This equation says that the trajectories of the autonomous system are perpendicular to the vector field $\begin{bmatrix} u(x,y) \\ v(x,y) \end{bmatrix}$. If $\frac{\partial u}{\partial y} = \frac{\partial v}{\partial x}$, then it turns out that $\begin{bmatrix} u(x,y) \\ v(x,y) \end{bmatrix}$ is the gradient of a function. This function is called the stream function; let's call it $\psi$. Because the trajectories of the autonomous system are perpendicular to $\nabla \psi$, $\psi$ is constant along the trajectories of the autonomous system. That is, $\psi(x(t),y(t))=\psi(x(0),y(0))$ for all $t$.

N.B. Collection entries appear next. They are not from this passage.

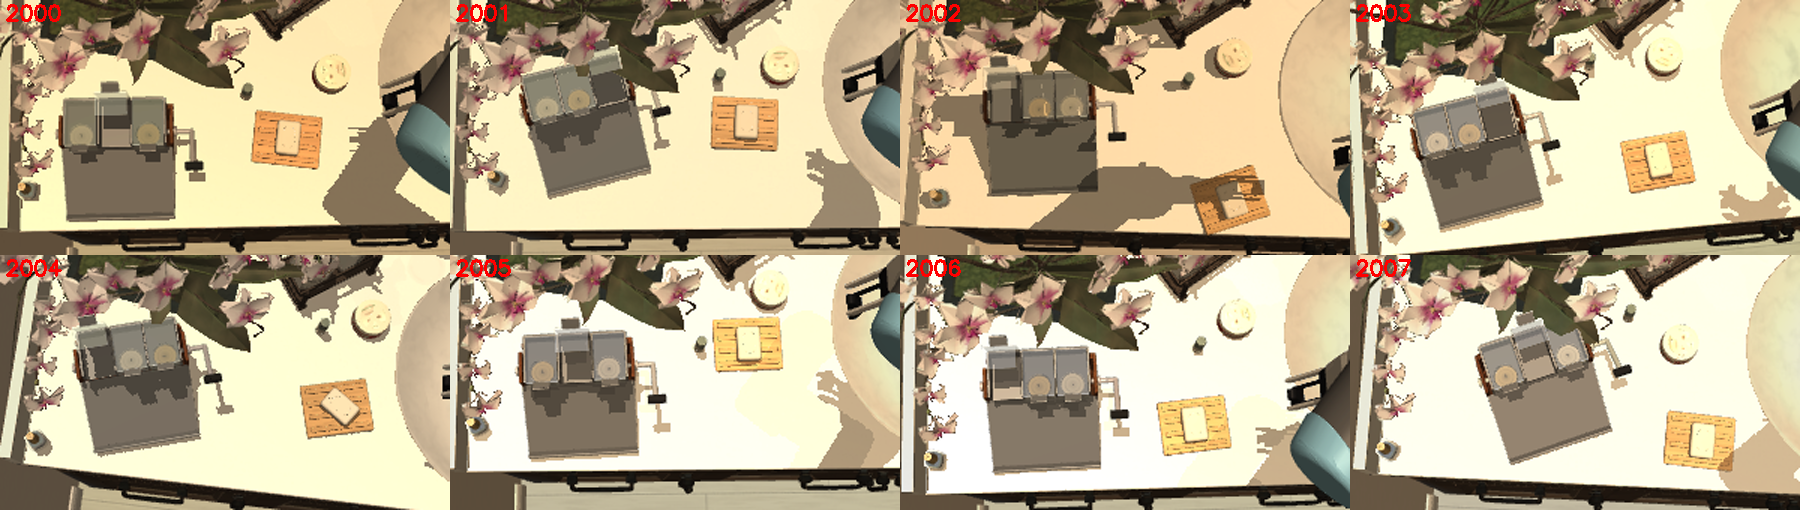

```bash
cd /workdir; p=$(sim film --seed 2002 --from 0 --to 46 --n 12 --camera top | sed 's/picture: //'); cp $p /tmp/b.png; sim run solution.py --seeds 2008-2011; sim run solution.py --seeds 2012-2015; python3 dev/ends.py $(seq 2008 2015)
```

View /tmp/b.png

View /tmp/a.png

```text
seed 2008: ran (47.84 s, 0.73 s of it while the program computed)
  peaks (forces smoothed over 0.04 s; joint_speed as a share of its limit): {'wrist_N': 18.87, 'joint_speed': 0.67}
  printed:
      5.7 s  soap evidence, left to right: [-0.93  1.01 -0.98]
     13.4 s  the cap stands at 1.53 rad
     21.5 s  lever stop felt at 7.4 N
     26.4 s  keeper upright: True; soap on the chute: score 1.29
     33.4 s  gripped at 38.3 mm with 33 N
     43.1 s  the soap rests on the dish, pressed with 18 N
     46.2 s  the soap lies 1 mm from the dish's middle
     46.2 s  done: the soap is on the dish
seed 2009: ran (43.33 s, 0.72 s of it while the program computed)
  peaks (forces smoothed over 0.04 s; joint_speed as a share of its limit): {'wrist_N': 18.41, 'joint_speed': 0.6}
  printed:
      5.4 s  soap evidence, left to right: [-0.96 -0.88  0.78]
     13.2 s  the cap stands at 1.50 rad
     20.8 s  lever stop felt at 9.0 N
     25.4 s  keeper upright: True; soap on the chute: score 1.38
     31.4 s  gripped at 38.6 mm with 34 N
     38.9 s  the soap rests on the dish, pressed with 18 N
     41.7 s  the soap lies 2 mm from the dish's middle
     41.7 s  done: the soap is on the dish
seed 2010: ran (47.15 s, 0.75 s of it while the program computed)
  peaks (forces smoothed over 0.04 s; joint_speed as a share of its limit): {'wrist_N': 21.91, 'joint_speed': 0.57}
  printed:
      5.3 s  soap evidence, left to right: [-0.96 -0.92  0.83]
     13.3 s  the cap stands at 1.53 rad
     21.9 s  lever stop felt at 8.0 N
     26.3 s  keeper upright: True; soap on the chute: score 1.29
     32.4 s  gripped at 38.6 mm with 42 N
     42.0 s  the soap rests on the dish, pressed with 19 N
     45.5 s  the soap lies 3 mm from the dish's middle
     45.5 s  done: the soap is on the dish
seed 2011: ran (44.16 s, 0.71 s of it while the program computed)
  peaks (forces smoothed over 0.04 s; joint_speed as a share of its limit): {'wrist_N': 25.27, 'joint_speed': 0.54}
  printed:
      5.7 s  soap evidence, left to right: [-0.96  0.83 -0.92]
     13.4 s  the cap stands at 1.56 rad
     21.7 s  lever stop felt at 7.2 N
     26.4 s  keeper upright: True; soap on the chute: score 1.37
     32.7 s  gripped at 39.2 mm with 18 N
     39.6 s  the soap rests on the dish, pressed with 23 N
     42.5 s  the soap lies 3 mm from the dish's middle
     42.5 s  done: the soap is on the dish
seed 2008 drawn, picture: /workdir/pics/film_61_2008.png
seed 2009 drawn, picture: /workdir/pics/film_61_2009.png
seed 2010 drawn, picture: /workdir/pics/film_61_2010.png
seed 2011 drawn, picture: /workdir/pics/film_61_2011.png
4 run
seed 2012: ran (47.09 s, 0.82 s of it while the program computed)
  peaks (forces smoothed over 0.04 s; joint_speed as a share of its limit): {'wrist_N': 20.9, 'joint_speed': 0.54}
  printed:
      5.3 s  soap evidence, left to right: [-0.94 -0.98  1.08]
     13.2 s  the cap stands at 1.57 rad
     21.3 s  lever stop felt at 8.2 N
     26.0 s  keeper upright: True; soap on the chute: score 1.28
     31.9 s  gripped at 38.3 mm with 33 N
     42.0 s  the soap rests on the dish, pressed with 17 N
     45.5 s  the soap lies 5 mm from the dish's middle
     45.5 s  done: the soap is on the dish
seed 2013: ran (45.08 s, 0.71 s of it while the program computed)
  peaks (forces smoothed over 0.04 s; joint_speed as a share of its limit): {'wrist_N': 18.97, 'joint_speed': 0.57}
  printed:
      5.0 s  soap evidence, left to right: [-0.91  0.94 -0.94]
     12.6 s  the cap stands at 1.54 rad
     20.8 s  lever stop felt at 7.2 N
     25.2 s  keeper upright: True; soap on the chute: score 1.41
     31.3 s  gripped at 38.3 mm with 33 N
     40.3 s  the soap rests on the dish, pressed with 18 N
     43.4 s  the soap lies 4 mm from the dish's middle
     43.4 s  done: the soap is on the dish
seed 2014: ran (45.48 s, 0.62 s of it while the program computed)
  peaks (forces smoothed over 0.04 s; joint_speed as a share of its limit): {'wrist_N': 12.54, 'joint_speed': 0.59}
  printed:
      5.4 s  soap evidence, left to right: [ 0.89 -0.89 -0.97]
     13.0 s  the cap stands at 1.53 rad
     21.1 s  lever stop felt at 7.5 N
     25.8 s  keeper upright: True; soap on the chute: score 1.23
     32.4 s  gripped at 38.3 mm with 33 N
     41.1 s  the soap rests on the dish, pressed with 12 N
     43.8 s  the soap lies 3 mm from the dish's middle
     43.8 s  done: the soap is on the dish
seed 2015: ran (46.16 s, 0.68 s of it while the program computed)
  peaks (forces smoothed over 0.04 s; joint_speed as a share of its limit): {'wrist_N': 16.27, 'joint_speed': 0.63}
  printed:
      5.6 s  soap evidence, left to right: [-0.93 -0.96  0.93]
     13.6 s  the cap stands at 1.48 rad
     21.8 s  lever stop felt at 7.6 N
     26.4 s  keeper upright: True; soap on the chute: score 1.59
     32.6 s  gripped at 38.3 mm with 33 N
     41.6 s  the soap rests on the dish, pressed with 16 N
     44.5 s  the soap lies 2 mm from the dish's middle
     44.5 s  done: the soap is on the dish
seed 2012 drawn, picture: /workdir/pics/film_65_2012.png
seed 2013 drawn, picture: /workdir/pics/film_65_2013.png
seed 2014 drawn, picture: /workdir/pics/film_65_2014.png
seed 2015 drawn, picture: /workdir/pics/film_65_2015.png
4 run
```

The statement "$\begin{bmatrix} u(x,y) \\ v(x,y) \end{bmatrix}$ is the gradient of $\psi$" amounts to saying that $\frac{\partial \psi}{\partial x} = u$ and $\frac{\partial \psi}{\partial y} = v$. There is no contradiction in these being nonzero, because a small perturbation only in the $x$ or $y$ direction in general will not keep us on the trajectory of the system (i.e. on the level set of $\psi$). Only $\frac{d \psi}{dt}$ should be expected to be zero.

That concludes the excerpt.